Crimson eyes


「黒の聖職者、リナリー・リーですね、貴女の身上を拘囚します。」


純白の使徒は地面に倒れた私を見下げて、穏やかに微笑する。


『不気味なぐらい透き通った瞳をしている』、それが彼に接触した時、初めに得た印象だった。


異国での敢戦で一人のノアと出会し、私は囚われの身になった。


アレンと呼ばれる少年。


華奢な体、灰褐色の肌、白銀の髪、真紅の眼、その外見は他のノアと大して違わない。


けれどノアが発したと思えない潔白な言葉のせいで、今迄見てきた彼等とは異なる感覚を私は受けていた。


千年伯爵が扇動するAKUMAの巣窟へ捕虜として連れられた私に、何故か彼だけは特別扱いをしてくれる。


それが単なる気紛れからなのか、愛情に近い感情からなのか、私に分かる余地はない。


「伯爵の玩具になるつもりなんて、更々ないんです。」


ここに虜囚されたばかりの頃、彼は私にそんな言葉を洩らしていた。


「僕からすれば黒の聖職者(エクソシスト)と人類最古の使徒(ノア)、どちらもどんな末路を辿ったって別に構わない。

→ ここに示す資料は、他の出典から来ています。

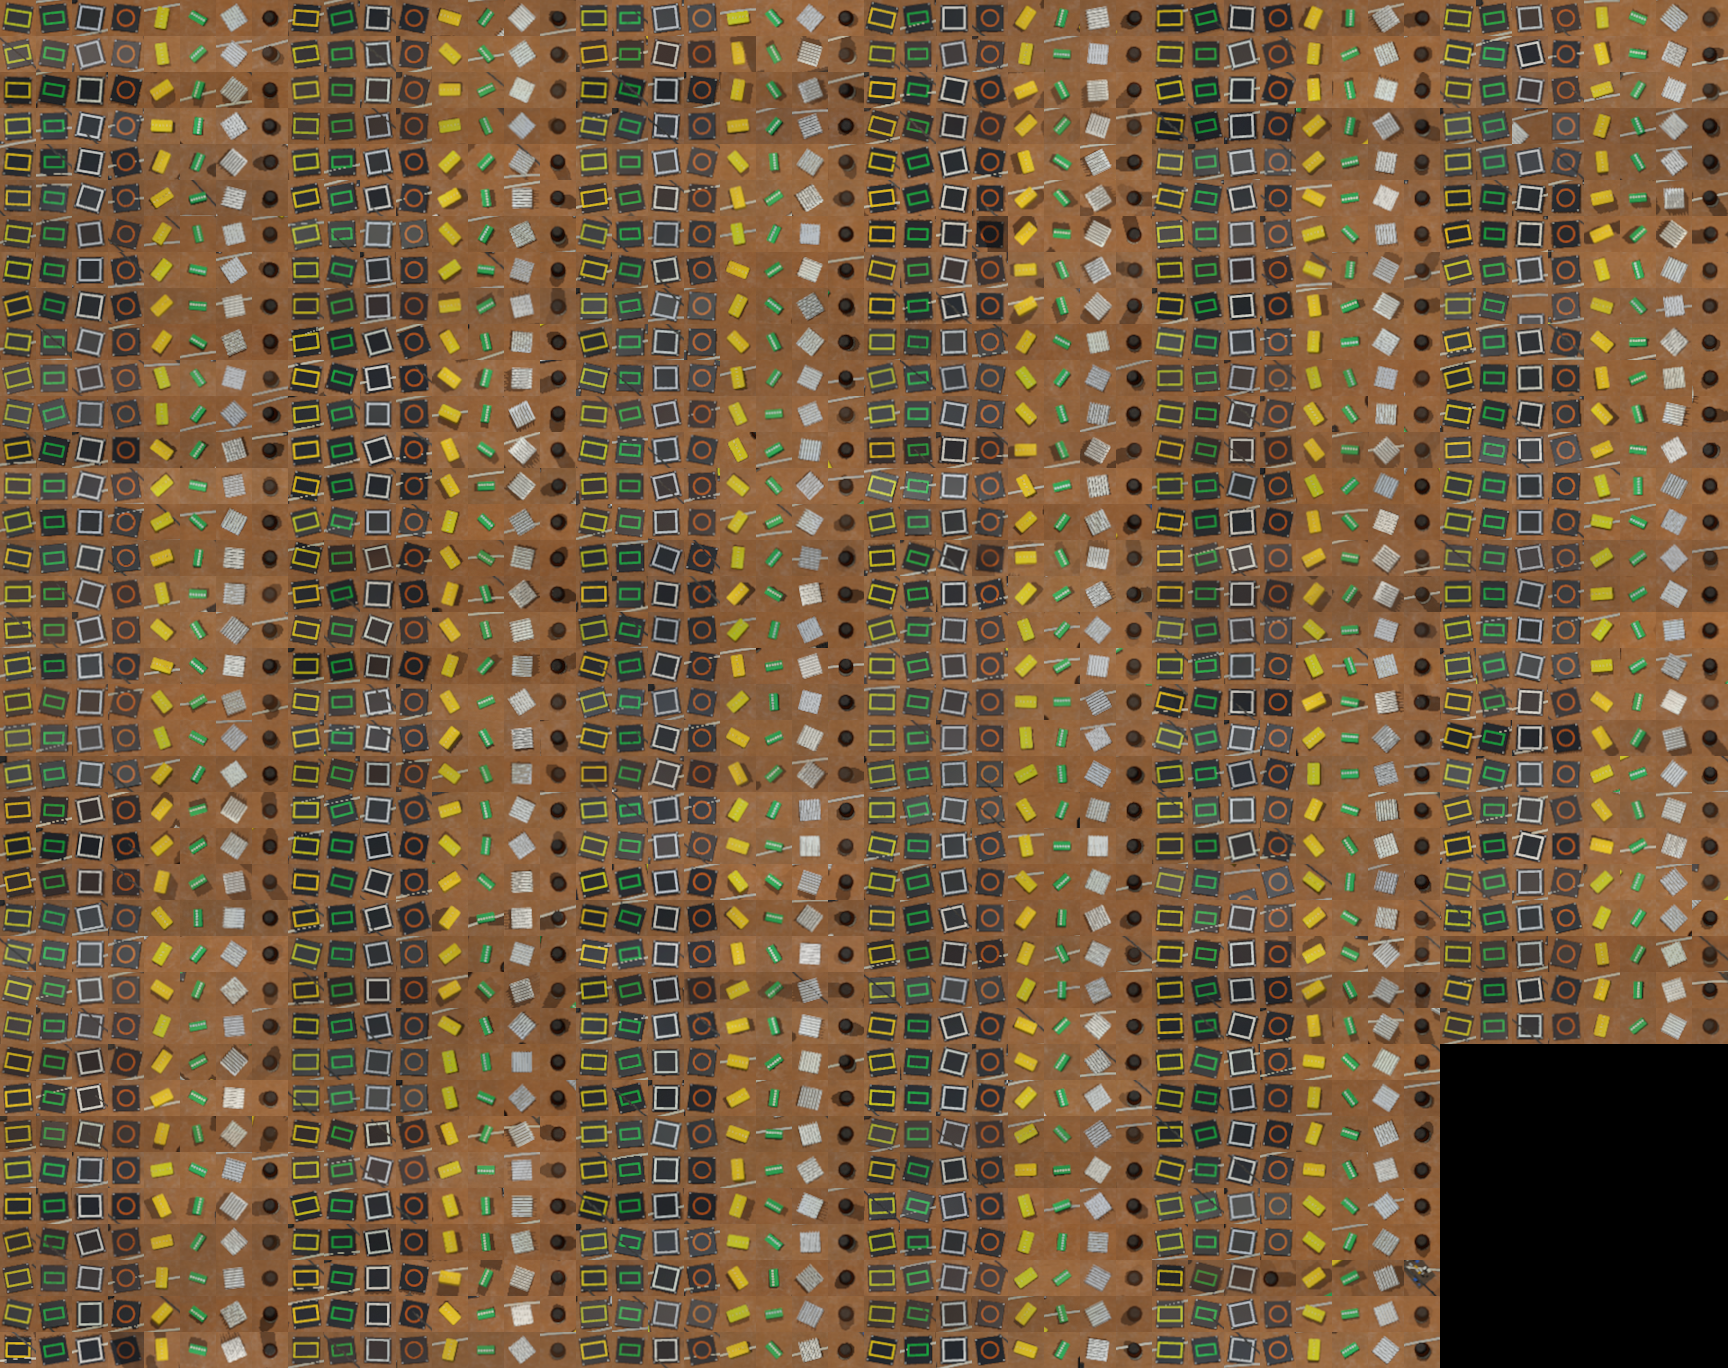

 愚かで無意味な戦争に興味はありません、だって、血で血を洗う惨劇の先に見える希望なんて、高が知れてるでしょう?」


余裕、若しくは汎愛…?


その言葉を聞いた日から、私の彼に対する気持ちは好ましいものに、少しずつ少しずつ揺れ動いていった。

「貴女が居れば…世界がどうなったって好い…僕の手を…取ってくれませんか…?」


告げられた告白はきっと退屈凌ぎの遊戯(うそ)、だって、捕虜の私に言う台詞じゃないじゃない…。


だけどそれ以来、私の目は何時も彼の姿を追ってる、自分でも認めたくはないけど、彼に惹かれ始めてる。


選りに選って相手はノア、捕虜の身が解放された時、エクソシストの私は貴方と戦い交えなくてはいけない。


現実から逃げようとしても、決して動かし様のない真実、天変地異が起きたって、私と彼が表裏一体の運命なのは変わらない。


この想いが叶う事は、絶対に…。


激しい胸の痛みは何処から来るの…貴方と相対する時を予見しているから…―――?